Que penser de cette controverse ?

Un premier point nous paraît assez clair: en ce qui concerne la terminologie, c'est la Haute Autorité qui a raison. Il est certain que, au sens de l'annexe I, “fonte brute” ne veut pas dire “fonte à l'état solide” par opposition à la fonte à l'état liquide. Le terme “brut” s'oppose ici à “travaillé” ou “élaboré”.

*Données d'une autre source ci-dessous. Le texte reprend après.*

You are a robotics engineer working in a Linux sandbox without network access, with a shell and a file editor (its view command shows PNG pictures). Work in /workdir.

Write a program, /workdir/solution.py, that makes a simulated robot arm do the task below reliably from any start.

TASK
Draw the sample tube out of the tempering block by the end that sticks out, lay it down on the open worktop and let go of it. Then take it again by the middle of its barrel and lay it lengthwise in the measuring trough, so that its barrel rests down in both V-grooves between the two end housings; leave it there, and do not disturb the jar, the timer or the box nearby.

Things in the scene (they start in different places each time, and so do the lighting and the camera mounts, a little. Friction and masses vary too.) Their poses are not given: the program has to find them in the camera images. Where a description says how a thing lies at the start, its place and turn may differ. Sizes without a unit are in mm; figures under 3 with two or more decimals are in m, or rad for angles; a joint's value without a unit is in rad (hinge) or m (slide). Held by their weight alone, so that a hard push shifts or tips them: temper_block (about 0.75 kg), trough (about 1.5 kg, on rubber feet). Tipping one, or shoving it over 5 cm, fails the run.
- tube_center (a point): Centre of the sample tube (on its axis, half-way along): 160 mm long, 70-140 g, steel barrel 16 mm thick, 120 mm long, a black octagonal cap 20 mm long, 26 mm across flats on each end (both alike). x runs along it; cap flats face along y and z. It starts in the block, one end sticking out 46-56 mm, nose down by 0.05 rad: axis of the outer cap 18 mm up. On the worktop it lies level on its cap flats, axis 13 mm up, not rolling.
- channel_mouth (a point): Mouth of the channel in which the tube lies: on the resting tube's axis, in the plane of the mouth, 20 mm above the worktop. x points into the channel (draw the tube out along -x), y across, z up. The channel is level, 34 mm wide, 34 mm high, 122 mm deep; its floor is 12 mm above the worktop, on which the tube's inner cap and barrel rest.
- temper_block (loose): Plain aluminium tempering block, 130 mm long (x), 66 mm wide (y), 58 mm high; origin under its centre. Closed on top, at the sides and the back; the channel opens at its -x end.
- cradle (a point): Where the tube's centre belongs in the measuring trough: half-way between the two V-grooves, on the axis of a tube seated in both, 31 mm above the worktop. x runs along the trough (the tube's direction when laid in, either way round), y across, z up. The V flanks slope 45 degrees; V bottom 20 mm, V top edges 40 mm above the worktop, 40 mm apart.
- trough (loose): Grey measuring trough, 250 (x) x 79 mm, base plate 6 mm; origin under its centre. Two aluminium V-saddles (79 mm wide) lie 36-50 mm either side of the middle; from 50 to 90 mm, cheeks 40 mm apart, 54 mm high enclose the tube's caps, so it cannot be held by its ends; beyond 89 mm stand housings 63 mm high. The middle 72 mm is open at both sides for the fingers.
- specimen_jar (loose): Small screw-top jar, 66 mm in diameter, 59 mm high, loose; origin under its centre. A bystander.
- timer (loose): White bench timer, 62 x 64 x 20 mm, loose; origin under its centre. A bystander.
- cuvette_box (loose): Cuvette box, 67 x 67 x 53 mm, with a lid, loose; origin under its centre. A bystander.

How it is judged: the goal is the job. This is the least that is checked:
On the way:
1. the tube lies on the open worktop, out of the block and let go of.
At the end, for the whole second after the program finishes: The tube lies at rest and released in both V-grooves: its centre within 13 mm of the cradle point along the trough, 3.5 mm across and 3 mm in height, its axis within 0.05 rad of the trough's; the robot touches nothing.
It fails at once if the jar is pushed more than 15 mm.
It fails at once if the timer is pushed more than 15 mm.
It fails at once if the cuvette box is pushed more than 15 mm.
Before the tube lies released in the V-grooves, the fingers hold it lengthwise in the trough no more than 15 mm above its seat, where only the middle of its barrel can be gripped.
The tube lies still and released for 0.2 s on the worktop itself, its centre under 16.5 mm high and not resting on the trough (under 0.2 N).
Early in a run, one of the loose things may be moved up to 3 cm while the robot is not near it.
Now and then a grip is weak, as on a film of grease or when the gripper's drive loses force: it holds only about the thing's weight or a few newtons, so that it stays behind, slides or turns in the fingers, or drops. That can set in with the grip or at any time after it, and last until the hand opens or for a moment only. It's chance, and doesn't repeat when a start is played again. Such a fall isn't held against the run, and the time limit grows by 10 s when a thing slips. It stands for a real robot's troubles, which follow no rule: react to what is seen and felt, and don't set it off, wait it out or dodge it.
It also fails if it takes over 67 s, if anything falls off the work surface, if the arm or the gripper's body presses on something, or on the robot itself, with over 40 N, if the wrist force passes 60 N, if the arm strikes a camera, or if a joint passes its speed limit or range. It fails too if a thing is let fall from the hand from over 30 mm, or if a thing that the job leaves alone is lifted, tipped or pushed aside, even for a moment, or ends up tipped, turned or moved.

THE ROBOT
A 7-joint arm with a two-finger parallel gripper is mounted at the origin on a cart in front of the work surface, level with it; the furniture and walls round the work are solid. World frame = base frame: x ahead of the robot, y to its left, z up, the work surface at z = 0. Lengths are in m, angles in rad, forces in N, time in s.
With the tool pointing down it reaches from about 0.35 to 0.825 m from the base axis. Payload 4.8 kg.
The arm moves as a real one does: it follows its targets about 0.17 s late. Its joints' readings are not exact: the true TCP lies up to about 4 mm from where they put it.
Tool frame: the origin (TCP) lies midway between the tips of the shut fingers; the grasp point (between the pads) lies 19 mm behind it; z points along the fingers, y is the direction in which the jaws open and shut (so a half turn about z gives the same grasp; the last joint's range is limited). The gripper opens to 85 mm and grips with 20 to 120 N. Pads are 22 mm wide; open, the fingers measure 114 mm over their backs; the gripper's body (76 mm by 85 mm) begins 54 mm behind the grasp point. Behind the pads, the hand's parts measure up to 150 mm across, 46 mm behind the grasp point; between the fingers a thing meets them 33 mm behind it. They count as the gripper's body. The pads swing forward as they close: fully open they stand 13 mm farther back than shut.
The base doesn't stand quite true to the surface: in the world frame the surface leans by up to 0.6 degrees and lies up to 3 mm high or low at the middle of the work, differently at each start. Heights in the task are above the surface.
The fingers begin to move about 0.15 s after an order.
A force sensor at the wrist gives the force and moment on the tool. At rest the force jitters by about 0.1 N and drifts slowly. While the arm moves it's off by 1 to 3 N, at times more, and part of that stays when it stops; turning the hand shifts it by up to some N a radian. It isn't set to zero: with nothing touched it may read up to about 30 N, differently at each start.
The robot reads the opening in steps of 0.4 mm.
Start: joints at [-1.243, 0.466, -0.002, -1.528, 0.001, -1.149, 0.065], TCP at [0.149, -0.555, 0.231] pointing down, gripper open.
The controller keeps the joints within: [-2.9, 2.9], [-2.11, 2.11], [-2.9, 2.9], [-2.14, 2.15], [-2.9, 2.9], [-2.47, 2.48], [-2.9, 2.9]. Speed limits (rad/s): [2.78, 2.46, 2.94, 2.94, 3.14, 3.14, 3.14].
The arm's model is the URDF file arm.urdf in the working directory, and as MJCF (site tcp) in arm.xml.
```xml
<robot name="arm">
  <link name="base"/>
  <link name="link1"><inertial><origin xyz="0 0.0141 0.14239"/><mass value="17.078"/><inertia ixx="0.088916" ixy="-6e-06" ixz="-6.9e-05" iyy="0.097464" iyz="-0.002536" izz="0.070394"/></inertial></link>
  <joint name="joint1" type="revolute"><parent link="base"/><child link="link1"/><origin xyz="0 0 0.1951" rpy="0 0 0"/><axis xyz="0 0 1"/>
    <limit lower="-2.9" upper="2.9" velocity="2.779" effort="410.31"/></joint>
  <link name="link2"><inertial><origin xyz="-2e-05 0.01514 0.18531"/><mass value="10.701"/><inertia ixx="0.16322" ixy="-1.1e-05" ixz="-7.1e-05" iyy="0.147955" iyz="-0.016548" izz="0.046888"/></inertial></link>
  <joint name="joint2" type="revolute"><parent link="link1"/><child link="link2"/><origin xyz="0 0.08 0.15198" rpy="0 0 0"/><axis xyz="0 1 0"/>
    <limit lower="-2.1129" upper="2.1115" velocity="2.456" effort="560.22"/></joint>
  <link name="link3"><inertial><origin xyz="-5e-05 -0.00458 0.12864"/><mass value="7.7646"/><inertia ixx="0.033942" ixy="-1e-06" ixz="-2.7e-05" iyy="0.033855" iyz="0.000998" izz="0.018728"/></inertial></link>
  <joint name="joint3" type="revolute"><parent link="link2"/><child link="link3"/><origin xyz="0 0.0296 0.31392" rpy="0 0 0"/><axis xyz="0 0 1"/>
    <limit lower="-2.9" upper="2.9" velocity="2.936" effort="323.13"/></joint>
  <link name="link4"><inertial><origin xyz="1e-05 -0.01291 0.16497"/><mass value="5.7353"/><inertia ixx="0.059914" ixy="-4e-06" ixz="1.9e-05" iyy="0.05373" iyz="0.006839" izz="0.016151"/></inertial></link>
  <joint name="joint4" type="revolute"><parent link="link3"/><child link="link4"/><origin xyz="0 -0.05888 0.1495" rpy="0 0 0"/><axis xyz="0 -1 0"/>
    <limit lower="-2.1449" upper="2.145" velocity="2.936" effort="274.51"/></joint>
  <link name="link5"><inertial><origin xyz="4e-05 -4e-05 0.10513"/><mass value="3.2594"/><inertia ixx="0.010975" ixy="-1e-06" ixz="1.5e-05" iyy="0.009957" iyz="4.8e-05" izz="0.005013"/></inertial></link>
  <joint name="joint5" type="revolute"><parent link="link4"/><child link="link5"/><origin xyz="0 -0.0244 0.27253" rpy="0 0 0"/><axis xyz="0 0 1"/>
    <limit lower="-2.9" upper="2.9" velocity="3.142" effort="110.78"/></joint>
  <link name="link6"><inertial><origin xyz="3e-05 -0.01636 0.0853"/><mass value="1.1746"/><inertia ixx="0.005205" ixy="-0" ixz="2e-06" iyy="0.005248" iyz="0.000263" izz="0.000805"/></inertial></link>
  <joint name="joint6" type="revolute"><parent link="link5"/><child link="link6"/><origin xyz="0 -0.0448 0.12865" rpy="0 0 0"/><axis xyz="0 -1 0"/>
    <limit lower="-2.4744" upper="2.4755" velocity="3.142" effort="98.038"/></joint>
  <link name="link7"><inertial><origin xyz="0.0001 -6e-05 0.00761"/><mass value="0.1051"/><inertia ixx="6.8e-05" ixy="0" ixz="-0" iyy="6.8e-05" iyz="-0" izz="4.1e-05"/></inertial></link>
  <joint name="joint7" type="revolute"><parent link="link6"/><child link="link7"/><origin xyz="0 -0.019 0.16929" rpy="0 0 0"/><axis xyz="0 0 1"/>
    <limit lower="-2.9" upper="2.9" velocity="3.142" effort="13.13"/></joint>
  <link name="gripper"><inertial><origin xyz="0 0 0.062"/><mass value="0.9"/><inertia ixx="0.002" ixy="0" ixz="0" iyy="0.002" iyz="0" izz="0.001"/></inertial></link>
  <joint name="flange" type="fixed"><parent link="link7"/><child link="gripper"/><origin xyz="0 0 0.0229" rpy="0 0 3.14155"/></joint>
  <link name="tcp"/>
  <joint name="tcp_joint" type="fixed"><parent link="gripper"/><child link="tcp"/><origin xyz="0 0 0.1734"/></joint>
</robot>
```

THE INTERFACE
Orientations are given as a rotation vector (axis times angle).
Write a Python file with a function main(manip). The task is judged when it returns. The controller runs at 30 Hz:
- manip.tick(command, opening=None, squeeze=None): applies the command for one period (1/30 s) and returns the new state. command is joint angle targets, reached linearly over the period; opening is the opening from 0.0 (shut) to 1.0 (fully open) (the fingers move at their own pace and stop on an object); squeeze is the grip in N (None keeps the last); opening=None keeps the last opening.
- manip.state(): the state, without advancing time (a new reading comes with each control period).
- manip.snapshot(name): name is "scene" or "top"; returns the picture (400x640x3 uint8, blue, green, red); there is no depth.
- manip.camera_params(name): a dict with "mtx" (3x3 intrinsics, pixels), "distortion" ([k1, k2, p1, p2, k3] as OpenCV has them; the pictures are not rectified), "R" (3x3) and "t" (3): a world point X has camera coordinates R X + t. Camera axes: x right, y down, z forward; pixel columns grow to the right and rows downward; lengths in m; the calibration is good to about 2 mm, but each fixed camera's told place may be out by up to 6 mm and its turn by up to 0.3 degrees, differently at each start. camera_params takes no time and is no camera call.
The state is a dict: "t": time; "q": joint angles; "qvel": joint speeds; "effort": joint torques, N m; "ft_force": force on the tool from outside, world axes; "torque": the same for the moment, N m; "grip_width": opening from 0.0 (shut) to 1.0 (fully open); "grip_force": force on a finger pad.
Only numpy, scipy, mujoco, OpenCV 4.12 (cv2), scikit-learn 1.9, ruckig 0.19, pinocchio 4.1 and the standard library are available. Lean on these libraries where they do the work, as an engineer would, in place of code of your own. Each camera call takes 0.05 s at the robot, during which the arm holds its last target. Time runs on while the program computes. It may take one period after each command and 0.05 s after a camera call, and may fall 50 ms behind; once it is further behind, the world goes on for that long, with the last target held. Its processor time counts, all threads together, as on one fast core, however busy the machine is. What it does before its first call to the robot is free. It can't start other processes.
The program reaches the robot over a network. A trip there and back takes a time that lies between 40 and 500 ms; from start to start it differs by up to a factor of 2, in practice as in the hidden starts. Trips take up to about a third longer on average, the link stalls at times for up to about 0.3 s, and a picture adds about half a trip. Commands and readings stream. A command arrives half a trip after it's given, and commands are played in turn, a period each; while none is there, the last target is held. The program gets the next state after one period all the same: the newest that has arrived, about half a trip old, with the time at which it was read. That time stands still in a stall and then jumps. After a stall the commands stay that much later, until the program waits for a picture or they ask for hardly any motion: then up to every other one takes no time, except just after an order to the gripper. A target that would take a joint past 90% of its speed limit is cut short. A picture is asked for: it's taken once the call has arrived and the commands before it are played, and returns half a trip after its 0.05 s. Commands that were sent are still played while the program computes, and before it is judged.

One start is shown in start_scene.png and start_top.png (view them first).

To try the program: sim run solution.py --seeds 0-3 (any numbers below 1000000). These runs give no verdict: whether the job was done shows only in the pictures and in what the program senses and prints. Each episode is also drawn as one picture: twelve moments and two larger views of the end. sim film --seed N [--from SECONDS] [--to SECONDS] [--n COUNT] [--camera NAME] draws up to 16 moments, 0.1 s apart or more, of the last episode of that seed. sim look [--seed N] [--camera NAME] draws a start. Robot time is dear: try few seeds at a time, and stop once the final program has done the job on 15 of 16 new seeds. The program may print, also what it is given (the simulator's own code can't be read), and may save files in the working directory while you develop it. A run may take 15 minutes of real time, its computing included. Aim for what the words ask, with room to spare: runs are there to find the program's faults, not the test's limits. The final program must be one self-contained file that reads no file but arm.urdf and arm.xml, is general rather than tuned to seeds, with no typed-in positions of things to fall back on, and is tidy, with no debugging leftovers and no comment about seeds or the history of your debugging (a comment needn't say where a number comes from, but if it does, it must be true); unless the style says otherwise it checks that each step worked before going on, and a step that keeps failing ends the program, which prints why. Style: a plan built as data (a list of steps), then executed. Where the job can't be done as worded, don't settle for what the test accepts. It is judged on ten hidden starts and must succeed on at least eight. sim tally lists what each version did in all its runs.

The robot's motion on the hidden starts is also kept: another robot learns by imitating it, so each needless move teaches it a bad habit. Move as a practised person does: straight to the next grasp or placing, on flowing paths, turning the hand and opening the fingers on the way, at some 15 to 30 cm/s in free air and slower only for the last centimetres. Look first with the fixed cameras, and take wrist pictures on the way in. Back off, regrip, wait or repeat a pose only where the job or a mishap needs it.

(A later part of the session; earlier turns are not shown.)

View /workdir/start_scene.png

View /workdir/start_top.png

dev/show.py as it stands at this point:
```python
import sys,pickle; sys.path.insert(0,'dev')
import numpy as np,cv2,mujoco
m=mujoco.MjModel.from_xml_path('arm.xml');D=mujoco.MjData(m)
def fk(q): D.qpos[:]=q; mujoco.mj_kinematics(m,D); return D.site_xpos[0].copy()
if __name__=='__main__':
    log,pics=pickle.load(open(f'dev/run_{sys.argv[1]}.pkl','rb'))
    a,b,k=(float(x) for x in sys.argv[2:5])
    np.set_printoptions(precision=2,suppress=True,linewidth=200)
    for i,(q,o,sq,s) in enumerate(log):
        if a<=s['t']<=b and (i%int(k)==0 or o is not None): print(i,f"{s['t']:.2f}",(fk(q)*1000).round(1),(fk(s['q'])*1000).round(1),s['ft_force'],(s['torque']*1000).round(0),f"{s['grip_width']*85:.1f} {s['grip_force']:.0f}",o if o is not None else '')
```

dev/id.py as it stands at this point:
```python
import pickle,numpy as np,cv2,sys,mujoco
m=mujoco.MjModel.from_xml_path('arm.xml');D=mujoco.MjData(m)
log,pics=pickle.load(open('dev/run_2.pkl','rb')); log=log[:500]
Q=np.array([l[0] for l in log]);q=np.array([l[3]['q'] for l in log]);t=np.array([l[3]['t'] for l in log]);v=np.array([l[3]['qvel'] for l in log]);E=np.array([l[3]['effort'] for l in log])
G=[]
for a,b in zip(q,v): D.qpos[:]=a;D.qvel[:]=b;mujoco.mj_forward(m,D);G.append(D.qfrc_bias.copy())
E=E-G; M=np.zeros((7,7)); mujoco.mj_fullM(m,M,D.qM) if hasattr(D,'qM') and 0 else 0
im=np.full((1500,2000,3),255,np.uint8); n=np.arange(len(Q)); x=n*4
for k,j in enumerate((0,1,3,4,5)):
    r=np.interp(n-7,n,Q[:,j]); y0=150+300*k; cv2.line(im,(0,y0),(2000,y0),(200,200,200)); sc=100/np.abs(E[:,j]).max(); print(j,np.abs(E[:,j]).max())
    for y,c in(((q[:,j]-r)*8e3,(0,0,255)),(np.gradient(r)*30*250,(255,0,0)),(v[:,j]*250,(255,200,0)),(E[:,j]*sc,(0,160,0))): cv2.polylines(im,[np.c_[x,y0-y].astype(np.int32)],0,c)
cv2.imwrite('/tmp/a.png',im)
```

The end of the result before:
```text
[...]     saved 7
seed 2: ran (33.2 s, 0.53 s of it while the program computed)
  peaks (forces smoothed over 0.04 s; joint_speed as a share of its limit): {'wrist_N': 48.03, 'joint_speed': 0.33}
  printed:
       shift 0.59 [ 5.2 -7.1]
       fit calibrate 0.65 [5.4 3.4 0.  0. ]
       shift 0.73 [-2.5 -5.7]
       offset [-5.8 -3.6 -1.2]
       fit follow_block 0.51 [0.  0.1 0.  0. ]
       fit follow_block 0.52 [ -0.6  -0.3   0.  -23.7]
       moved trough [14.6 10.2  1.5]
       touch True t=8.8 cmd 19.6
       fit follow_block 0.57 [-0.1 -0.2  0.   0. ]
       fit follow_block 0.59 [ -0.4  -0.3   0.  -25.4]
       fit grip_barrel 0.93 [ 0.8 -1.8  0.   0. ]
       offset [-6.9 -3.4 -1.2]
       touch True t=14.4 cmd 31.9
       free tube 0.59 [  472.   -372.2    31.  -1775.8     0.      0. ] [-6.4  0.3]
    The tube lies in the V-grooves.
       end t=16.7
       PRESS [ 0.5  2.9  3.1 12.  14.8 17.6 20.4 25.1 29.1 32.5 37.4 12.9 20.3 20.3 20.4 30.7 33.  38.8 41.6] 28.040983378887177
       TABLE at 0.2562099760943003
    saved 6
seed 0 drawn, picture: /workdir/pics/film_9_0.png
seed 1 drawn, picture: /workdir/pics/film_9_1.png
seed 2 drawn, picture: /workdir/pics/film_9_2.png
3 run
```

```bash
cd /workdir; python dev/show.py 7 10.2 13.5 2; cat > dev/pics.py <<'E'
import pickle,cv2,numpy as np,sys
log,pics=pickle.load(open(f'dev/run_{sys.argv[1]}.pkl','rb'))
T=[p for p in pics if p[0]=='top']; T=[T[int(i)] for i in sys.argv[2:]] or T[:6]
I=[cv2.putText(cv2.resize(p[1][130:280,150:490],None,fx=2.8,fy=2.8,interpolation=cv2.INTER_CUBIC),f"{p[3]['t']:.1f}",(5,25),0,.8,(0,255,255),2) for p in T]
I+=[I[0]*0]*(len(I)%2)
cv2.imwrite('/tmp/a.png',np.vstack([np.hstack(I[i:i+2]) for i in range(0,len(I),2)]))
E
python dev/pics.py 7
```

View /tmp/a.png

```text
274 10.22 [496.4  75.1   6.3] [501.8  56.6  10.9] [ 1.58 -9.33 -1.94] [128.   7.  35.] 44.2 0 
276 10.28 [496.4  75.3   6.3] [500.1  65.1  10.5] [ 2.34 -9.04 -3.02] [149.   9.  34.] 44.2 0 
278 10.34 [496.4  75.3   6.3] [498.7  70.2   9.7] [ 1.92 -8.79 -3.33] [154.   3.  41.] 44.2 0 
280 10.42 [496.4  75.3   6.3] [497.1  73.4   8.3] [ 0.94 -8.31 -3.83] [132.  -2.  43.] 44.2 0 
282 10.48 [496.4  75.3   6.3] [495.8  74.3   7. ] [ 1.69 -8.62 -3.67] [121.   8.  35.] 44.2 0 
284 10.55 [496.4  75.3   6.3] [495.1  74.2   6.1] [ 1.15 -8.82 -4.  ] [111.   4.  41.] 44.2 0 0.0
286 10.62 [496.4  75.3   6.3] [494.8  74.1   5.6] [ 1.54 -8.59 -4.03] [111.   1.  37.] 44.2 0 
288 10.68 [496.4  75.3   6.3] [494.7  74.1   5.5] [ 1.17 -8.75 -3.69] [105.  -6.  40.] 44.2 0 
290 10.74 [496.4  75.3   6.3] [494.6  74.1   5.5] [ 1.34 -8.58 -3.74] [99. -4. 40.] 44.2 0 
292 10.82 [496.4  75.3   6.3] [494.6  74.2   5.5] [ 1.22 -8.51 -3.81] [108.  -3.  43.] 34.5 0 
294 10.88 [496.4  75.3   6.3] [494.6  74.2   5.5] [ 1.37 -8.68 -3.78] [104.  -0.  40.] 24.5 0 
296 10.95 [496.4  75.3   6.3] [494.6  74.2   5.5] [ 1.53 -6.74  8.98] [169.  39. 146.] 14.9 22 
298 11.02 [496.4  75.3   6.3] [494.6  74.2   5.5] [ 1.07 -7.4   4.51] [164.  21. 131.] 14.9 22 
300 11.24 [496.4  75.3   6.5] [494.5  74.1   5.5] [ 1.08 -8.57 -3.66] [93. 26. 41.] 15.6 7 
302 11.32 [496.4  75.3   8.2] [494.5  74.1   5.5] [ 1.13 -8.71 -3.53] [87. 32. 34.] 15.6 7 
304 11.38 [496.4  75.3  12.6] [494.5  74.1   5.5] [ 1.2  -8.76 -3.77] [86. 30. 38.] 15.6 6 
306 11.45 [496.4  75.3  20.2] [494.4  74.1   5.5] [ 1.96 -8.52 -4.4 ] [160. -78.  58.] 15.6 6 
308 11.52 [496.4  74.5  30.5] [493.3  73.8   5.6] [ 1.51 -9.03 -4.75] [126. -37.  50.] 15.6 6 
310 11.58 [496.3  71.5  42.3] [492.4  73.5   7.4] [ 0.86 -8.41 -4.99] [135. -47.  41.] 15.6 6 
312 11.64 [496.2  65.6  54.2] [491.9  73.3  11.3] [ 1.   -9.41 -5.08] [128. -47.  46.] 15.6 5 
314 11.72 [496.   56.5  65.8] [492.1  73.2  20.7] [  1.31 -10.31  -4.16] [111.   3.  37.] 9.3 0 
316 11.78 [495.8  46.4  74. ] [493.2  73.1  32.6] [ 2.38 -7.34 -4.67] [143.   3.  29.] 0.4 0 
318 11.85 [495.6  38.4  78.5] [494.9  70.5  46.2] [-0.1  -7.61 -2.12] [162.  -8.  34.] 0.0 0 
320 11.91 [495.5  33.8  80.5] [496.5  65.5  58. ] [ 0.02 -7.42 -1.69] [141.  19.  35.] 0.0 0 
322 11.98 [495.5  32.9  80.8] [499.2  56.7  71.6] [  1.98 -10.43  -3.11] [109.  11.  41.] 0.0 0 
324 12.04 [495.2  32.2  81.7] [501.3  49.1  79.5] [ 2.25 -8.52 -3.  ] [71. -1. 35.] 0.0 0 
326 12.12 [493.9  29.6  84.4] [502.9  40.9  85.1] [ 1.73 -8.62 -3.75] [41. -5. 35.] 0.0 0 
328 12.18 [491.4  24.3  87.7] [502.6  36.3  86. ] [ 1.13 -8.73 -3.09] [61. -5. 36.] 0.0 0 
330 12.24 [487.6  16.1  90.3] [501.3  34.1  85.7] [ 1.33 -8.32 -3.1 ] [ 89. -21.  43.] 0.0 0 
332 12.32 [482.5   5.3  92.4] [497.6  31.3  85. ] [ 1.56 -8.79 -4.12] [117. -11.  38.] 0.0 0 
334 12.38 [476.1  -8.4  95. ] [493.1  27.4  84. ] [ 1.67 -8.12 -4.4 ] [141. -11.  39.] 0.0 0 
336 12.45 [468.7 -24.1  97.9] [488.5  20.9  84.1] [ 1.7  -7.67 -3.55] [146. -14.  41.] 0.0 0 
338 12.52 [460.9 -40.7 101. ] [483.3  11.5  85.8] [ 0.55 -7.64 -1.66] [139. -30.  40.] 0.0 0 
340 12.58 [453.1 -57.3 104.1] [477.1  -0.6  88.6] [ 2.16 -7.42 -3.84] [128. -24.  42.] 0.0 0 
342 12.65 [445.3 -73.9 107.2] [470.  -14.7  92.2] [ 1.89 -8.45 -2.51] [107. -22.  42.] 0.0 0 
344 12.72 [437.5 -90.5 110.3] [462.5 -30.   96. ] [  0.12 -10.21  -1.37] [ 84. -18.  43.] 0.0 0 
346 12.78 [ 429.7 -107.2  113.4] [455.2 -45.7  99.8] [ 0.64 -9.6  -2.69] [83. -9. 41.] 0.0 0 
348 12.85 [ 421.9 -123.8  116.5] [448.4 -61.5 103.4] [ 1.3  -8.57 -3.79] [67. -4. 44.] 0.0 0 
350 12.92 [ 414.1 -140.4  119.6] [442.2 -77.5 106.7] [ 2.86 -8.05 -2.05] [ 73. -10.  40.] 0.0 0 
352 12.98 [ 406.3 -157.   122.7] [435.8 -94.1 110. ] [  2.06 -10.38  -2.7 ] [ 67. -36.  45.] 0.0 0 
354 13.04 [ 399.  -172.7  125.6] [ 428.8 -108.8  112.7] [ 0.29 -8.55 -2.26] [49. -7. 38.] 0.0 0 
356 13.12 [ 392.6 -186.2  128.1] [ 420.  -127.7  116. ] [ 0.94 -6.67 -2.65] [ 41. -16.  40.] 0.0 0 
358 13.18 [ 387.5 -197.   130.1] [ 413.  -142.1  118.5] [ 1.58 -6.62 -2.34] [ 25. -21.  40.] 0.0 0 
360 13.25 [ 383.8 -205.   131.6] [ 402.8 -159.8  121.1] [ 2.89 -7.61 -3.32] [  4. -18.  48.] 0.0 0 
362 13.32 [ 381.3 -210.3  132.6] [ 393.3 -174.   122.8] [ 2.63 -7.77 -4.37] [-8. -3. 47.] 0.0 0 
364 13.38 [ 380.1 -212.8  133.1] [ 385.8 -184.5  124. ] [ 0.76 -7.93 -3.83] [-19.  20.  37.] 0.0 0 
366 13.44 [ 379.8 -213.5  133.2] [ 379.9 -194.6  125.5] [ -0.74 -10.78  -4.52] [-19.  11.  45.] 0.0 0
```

De quoi s'agissait-il, en effet? Comme le souligne le Rapport de la délégation française sur le Traité (p. 77), l'annexe I avait essentiellement pour objet, en dressant la liste des produits soumis au traité, de déterminer à quel stade d'élaboration des produits devait s'arrêter la liste des produits d'acier compris dans le marché commun. C'est pourquoi le “fil conducteur” en quelque sorte de l'annexe I est fondé sur la distinction entre les produits bruts, les produits demi-finis, les produits
finis et même les produits dits “finaux”. On le voit bien au no 4.300 où, de toute évidence, l'acier liquide coulé ou non en “lingots” est considéré comme un “produit brut,” ainsi qu'il résulte de l'intitulé. Notons à ce sujet que l'interprétation de la Haute Autorité du renvoi 3 nous paraît donc juste: la production d'acier liquide est une production d'acier brut, même si elle est destinée aux moulages et le renvoi 3 a pour objet de restreindre et non d'étendre la juridiction de la Communauté dans
ce domaine particulier. La rédaction de ce renvoi 3 s'explique de la manière suivante: l'acier coulé pour moulages est de l'“acier brut” ou, si l'on préfère, un “produit brut d'acier” et, comme tel, si l'on ne disait rien, serait appréhendé par le traité, mais pour des raisons d'opportunité, on estime devoir l'en exclure, au moins jusqu'à nouvel ordre, mais on entend l'exclure sauf dans un cas spécial, le cas où sa production “doit être considérée comme entrant dans l'activité de l'industrie
sidérurgique proprement dite”, ce qui, évidemment, malgré les précisions de l'alinéa suivant, n'est pas parfaitement clair. C'est donc cette exception à l'exception qui explique le type de rédaction employé, sans pour autant en faire un modèle du genre. Remarquons d'ailleurs la différence entre les termes auxquels on a recours à ce renvoi 3 et ceux des autres renvois 1, 2, 4 et 5: alors que, dans ces derniers, on dit : “Ne sont pas compris…” tels ou tels produits, le renvoi 3 dispose seulement :
“L'action de la Haute Autorité… ne s'exerce que…” dans certains cas, les productions non retenues étant néanmoins soumises à des contrôles statistiques. Ceci confirme encore que, dans la pensée — si confuse soit-elle à certains égards — des rédacteurs de l'annexe, un point demeure clair, c'est que l'acier liquide coulé ou non en lingots est de l'“acier brut”, c'est-à-dire un des “produits bruts” soumis au traité sauf disposition contraire.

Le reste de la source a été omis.